Als offizielles Zahlungsmittel sind virtuelle Währungen in Deutschland nicht zugelassen. Die Bundesanstalt für Finanzdienstleistungsaufsicht (Bafin) hat den Bitcoin als sogenannte Rechnungseinheit eingestuft, also als Finanzinstrument ähnlich wie Devisen. Aus Sicht der Aufseher sind die virtuellen Münzen rechtlich und steuerlich somit „privates Geld“. Bei Bitcoin-Geschäften gehen Käufer und Verkäufer allerdings keinen Kauf-, sondern einen Tauschvertrag ein.
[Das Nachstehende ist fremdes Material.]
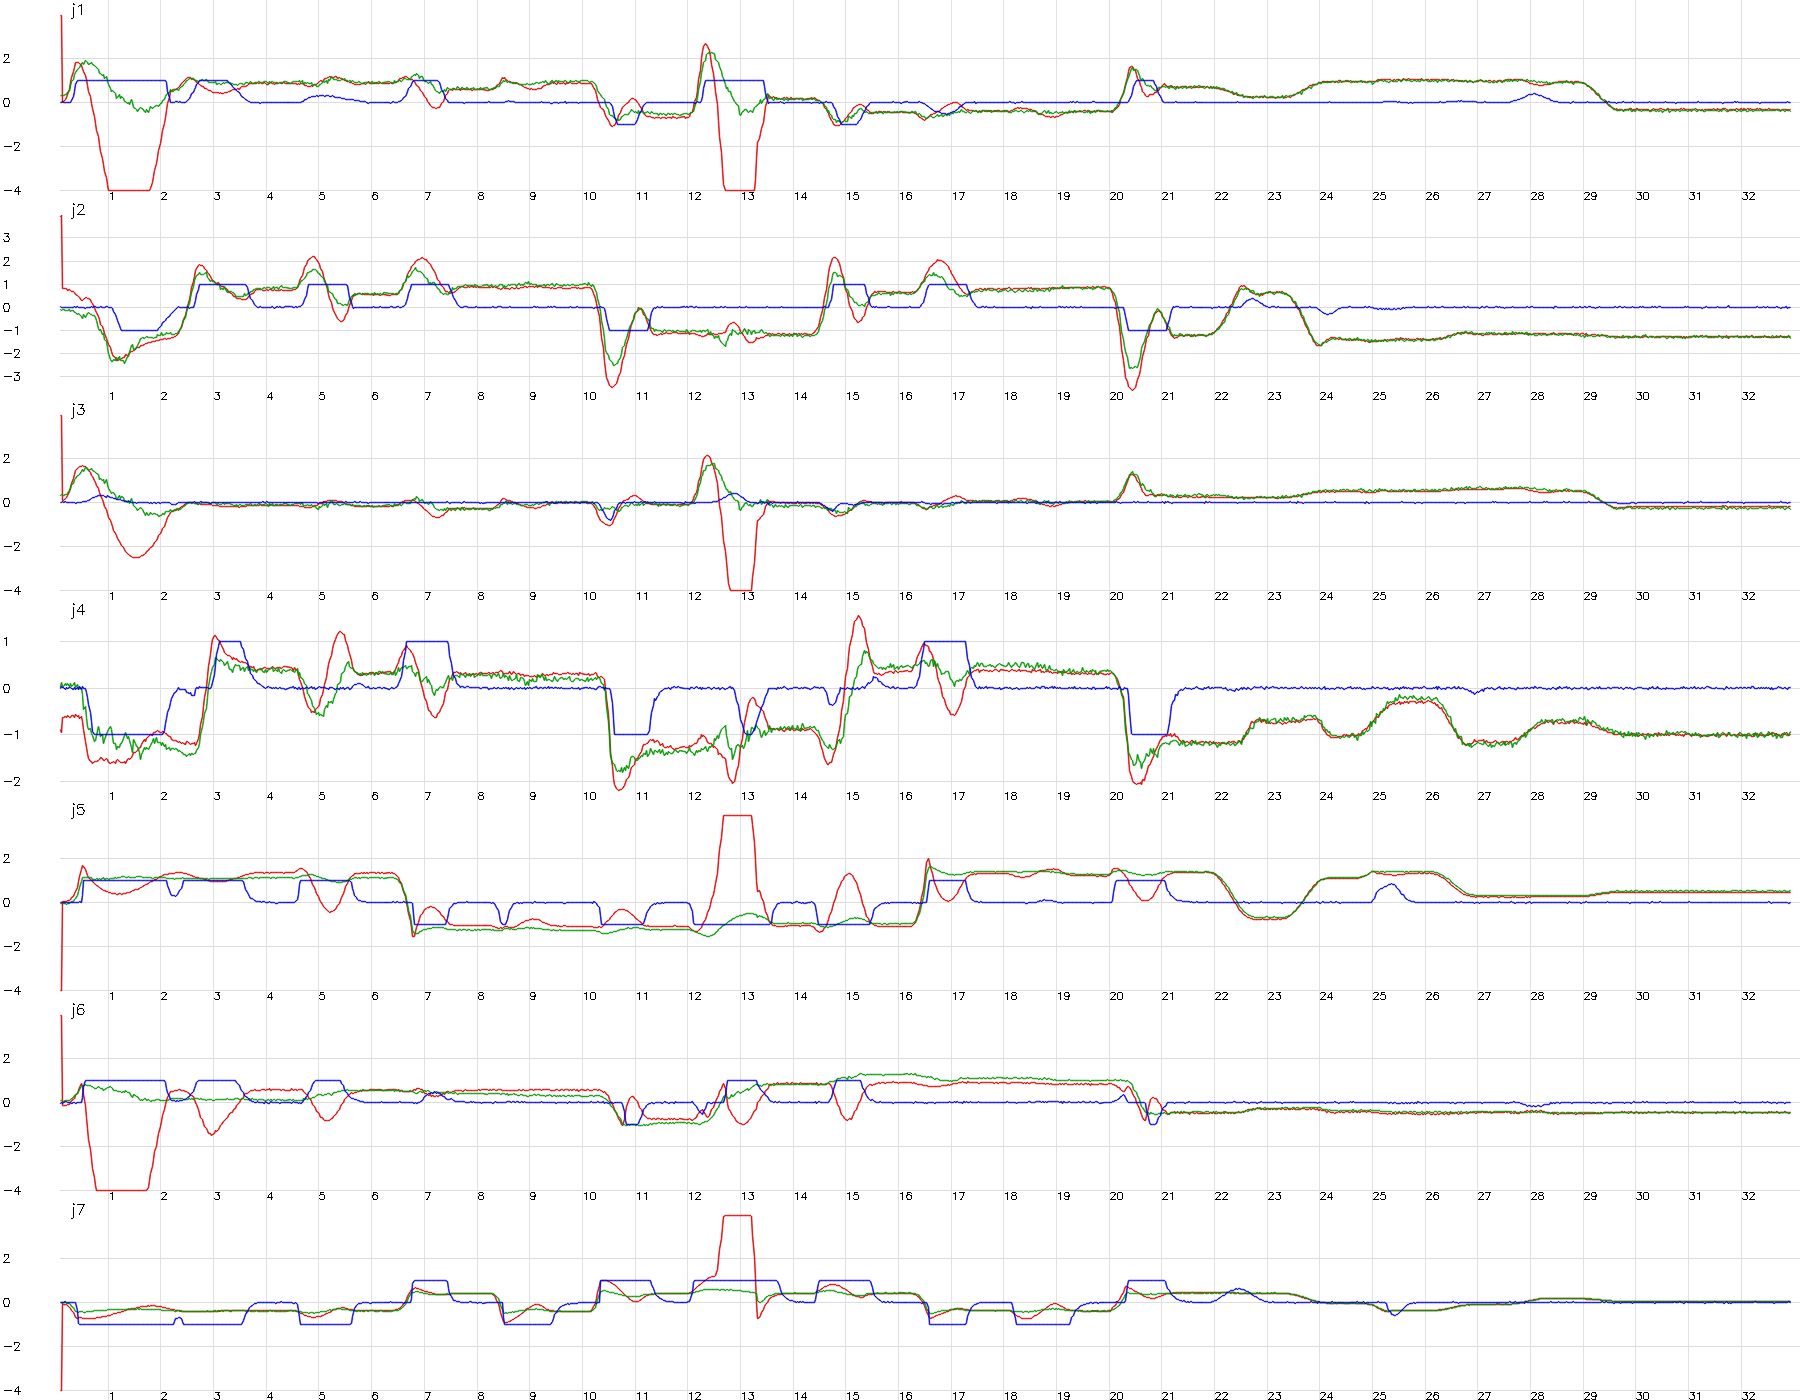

Sind sich beide Parteien einig, dass eine Immobilie gegen Bitcoins getauscht werden soll, kommt ein rechtskräftiger Handel zustande.

Enorme Wertschwankungen

Die Deutsche Bundesbank sieht Kryptowährungen ebenfalls als Tauschmittel. Den Begriff „digitales Geld“ für Bitcoin und andere Digitalwährungen meidet sie und spricht stattdessen von Krypto-Token, also digitalen Wertmarken. „Bitcoin besitzen keinen intrinsischen Wert, sondern nur einen Tauschwert“, stellte Carl-Ludwig Thiele Vorstandsmitglied der Deutschen Bundesbank, vor einiger Zeit klar. „Insofern stellt sich auch immer die Frage, was das ‚Guthaben‘ tatsächlich wert ist.“ Investoren müssten jederzeit mit hohen Verlusten bis hin zum Totalverlust rechnen.

Das größte Problem sind auch für Immobilienverkäufer die enormen Wertschwankungen. Keine Zentralbank steuert den Wert von Digitalwährungen, also ergibt er sich lediglich aus Angebot und Nachfrage. Schwankungen von mehreren hundert Dollar pro Tag sind bei Bitcoin daher nichts Ungewöhnliches. Bisweilen geht der Kurs der Digitalwährung innerhalb weniger Tagen um mehr als tausend Dollar nach oben – nur um ebenso rasant wieder abzustürzen. Der Bitcoin-Preis, auf den sich Käufer und Verkäufer am Verkaufstag einigen, kann wenige Stunden später schon wieder viel zu niedrig angesetzt sein.

Das zeigt auch das Beispiel von Felix Haas: Die Zwei-Zimmer-Wohnung, die der Unternehmer im Dezember 2017 für 37,8 Bitcoin zum Verkauf anbot, wäre heute mehr als 80 Bitcoin wert. Hätte Haas damals zum angesetzten Preis verkauft und die Bitcoin gehalten, wäre er nun umgerechnet um fast 300.000 Euro ärmer. An die Zukunft von Kryptowährungen glaubt Haas trotzdem – wenn auch nicht unbedingt als Zahlungsmittel. Der Münchner Tech-Investor tüftelt derzeit an einer Idee, wie er mit Hilfe der Blockchain, der Technologie hinter Kryptowährungen, Immobilienkäufe sicherer gestalten kann.